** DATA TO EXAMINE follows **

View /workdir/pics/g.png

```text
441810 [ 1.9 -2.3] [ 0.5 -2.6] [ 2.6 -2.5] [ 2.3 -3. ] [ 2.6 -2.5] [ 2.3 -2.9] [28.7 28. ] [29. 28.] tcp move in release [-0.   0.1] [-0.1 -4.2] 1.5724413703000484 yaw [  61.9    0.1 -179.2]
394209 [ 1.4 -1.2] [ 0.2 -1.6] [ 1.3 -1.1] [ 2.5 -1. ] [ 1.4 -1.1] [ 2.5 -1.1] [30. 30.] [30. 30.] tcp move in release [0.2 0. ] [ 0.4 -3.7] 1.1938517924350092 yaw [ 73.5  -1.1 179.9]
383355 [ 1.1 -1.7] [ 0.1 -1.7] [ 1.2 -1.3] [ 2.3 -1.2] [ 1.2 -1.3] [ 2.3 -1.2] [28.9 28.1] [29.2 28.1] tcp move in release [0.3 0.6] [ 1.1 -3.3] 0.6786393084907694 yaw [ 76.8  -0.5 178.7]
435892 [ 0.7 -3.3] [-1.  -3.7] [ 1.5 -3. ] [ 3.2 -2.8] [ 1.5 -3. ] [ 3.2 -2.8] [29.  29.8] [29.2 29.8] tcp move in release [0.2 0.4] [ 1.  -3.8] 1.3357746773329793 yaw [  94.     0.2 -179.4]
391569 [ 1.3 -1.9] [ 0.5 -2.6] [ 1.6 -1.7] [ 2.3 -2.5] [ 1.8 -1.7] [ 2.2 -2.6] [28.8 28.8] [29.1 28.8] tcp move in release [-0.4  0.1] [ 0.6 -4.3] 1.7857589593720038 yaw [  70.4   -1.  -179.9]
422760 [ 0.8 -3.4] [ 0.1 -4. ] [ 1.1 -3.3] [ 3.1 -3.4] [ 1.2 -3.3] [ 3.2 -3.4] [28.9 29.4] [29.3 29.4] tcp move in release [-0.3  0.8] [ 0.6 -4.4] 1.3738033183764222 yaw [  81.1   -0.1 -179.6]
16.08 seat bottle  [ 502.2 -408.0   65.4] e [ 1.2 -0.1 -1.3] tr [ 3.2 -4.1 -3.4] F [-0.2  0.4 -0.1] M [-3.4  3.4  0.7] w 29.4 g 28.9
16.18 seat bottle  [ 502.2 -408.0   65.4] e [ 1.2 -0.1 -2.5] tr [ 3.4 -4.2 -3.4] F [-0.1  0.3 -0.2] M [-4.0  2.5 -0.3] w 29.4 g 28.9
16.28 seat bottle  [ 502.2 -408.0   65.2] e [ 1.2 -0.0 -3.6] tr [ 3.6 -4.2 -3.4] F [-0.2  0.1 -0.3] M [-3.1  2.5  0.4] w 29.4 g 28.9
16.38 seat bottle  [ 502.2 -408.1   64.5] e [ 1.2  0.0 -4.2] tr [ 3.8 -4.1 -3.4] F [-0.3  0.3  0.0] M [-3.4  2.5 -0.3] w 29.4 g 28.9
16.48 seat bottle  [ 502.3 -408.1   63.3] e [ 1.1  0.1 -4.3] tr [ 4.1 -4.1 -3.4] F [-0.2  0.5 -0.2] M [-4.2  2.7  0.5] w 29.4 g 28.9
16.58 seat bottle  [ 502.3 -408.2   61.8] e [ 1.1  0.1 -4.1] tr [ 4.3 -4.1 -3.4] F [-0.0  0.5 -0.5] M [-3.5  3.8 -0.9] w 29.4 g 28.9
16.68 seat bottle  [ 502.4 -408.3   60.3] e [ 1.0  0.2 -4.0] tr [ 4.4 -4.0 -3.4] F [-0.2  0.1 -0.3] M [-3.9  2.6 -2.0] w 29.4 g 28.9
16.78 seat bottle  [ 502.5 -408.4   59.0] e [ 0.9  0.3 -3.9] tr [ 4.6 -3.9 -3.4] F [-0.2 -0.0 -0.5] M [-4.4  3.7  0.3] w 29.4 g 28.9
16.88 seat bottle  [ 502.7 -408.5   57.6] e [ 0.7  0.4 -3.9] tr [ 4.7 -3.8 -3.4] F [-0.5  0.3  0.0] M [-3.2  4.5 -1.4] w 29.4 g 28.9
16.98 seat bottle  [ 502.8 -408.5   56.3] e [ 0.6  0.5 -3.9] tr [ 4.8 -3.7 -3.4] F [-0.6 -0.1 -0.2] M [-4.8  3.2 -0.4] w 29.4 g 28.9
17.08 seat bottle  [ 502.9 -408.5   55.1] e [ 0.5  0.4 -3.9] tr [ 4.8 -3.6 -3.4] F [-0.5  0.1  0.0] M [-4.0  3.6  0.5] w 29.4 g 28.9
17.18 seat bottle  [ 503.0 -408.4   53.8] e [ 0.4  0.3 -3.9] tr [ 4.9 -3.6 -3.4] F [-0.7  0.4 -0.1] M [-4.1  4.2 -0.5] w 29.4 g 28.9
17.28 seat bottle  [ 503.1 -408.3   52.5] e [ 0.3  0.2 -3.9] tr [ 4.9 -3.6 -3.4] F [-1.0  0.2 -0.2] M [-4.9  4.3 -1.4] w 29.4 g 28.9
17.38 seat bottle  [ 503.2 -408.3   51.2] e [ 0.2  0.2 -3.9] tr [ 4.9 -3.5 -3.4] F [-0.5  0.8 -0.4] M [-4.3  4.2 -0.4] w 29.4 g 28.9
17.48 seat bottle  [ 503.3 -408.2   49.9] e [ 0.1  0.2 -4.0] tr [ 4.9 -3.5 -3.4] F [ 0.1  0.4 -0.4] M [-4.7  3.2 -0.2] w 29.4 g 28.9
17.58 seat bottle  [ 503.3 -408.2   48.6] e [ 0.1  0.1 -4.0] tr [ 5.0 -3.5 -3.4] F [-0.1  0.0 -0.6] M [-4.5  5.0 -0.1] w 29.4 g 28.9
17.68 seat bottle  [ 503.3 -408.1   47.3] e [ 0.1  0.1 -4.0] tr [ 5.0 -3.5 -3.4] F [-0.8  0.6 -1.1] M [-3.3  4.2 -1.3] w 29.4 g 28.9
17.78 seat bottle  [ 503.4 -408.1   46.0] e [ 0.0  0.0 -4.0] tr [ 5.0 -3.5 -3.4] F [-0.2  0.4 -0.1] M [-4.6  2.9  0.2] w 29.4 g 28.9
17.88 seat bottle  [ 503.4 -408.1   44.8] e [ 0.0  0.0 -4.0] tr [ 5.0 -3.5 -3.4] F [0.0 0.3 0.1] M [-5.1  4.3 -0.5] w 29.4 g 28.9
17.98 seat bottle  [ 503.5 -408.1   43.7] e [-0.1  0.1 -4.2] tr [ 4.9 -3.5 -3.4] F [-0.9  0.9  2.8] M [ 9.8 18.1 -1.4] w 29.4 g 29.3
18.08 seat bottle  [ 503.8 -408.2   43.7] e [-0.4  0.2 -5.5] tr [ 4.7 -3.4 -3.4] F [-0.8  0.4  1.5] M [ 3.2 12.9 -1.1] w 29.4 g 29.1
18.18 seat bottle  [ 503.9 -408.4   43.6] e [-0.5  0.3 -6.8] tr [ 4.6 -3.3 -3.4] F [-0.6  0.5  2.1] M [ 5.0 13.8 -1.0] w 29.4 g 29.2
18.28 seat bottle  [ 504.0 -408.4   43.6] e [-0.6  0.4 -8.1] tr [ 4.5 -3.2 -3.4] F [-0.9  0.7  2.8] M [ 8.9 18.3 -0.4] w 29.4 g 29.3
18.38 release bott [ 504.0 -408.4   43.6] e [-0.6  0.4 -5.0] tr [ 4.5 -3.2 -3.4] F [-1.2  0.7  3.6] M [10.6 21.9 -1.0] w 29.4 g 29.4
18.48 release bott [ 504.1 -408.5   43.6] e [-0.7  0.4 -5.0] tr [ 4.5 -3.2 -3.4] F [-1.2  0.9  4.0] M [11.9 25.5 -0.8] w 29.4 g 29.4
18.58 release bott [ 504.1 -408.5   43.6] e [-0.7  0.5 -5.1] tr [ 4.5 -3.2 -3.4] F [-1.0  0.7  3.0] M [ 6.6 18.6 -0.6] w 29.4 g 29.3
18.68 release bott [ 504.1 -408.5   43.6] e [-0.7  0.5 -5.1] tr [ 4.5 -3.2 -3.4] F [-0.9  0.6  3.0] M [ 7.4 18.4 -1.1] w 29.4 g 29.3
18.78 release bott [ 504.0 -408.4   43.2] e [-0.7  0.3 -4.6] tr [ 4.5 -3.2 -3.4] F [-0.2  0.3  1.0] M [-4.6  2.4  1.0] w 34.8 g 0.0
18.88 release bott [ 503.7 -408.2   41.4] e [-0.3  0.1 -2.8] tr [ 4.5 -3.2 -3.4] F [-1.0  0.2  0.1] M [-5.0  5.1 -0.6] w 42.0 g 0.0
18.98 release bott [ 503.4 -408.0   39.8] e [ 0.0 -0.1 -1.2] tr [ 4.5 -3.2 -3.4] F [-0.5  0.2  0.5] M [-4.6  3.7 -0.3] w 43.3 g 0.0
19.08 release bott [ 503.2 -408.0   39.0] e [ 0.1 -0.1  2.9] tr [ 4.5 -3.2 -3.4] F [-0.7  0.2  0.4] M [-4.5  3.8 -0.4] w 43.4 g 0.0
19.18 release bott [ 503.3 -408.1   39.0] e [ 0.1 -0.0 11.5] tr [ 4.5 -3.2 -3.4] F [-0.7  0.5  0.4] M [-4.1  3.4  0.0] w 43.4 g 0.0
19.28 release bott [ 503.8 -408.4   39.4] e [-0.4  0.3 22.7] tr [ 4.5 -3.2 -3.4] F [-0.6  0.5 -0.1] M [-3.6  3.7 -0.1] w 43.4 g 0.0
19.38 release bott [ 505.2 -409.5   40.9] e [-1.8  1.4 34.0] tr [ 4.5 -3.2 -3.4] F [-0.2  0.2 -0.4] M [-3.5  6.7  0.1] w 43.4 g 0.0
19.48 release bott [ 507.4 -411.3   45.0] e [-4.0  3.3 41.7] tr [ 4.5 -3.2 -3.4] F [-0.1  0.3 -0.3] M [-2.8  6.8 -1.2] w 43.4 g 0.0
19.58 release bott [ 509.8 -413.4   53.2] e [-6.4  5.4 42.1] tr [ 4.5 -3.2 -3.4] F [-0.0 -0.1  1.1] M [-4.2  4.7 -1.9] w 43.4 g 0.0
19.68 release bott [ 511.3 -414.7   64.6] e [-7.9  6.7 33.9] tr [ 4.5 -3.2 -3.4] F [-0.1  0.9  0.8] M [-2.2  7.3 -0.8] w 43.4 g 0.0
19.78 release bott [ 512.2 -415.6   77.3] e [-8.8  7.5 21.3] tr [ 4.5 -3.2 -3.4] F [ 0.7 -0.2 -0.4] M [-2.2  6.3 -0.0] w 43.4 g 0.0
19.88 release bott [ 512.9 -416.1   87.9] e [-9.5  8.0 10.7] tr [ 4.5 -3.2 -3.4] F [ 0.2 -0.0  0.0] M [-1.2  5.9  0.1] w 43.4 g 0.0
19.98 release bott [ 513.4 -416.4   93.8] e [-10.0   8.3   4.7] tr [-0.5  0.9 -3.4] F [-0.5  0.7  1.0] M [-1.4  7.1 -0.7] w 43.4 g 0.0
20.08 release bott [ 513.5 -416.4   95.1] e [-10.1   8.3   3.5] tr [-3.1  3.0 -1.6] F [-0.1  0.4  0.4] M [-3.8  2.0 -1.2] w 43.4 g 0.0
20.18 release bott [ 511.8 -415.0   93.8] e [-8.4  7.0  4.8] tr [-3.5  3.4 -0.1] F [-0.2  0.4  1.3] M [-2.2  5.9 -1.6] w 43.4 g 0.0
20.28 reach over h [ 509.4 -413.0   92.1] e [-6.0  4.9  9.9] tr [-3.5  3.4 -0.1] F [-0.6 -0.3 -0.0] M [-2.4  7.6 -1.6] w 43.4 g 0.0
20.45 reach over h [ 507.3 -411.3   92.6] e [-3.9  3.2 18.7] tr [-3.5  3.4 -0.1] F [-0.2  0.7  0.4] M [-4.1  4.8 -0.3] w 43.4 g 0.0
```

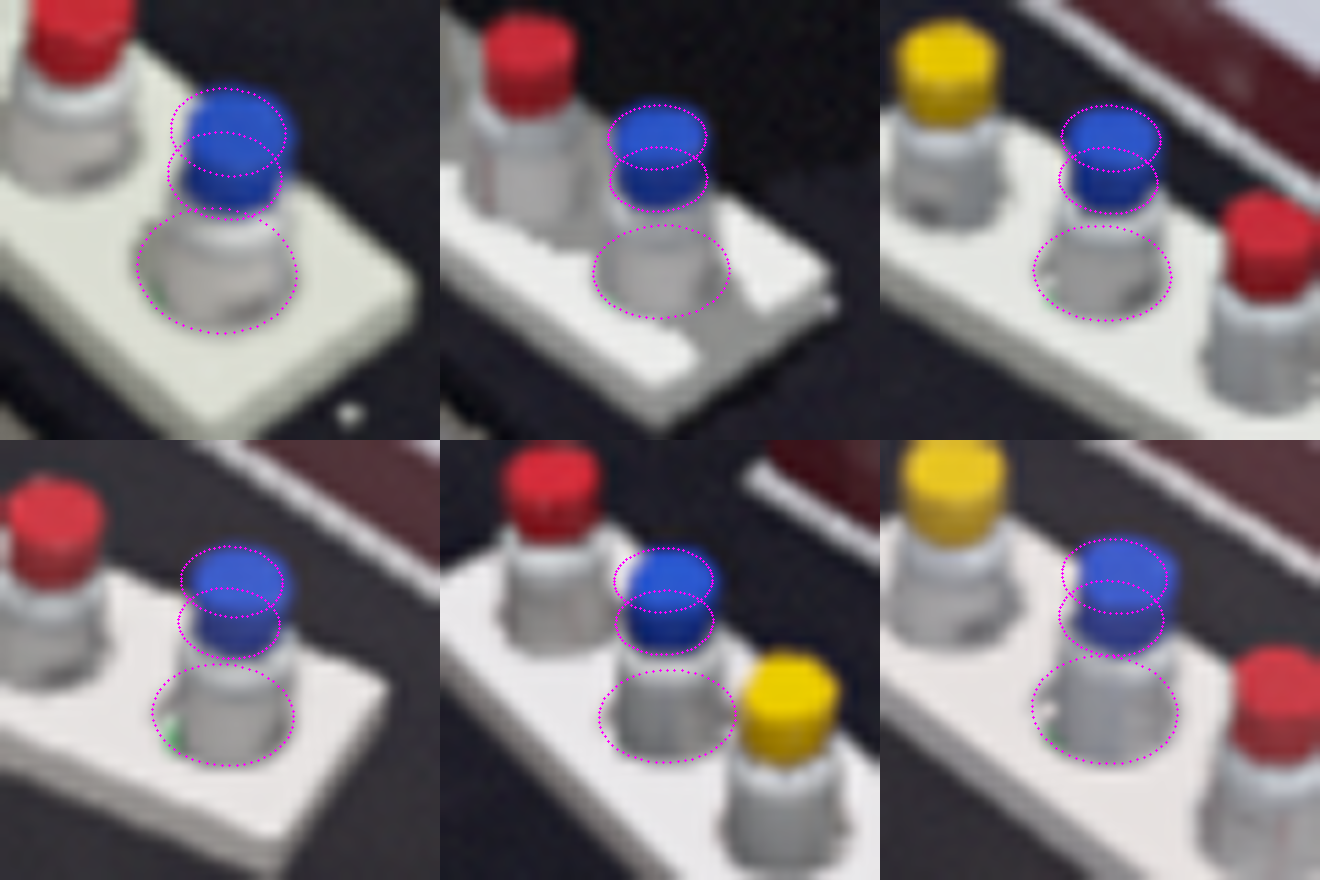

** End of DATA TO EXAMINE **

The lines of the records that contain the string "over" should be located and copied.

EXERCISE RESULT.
20.28 reach over h [ 509.4 -413.0   92.1] e [-6.0  4.9  9.9] tr [-3.5  3.4 -0.1] F [-0.6 -0.3 -0.0] M [-2.4  7.6 -1.6] w 43.4 g 0.0
20.45 reach over h [ 507.3 -411.3   92.6] e [-3.9  3.2 18.7] tr [-3.5  3.4 -0.1] F [-0.2  0.7  0.4] M [-4.1  4.8 -0.3] w 43.4 g 0.0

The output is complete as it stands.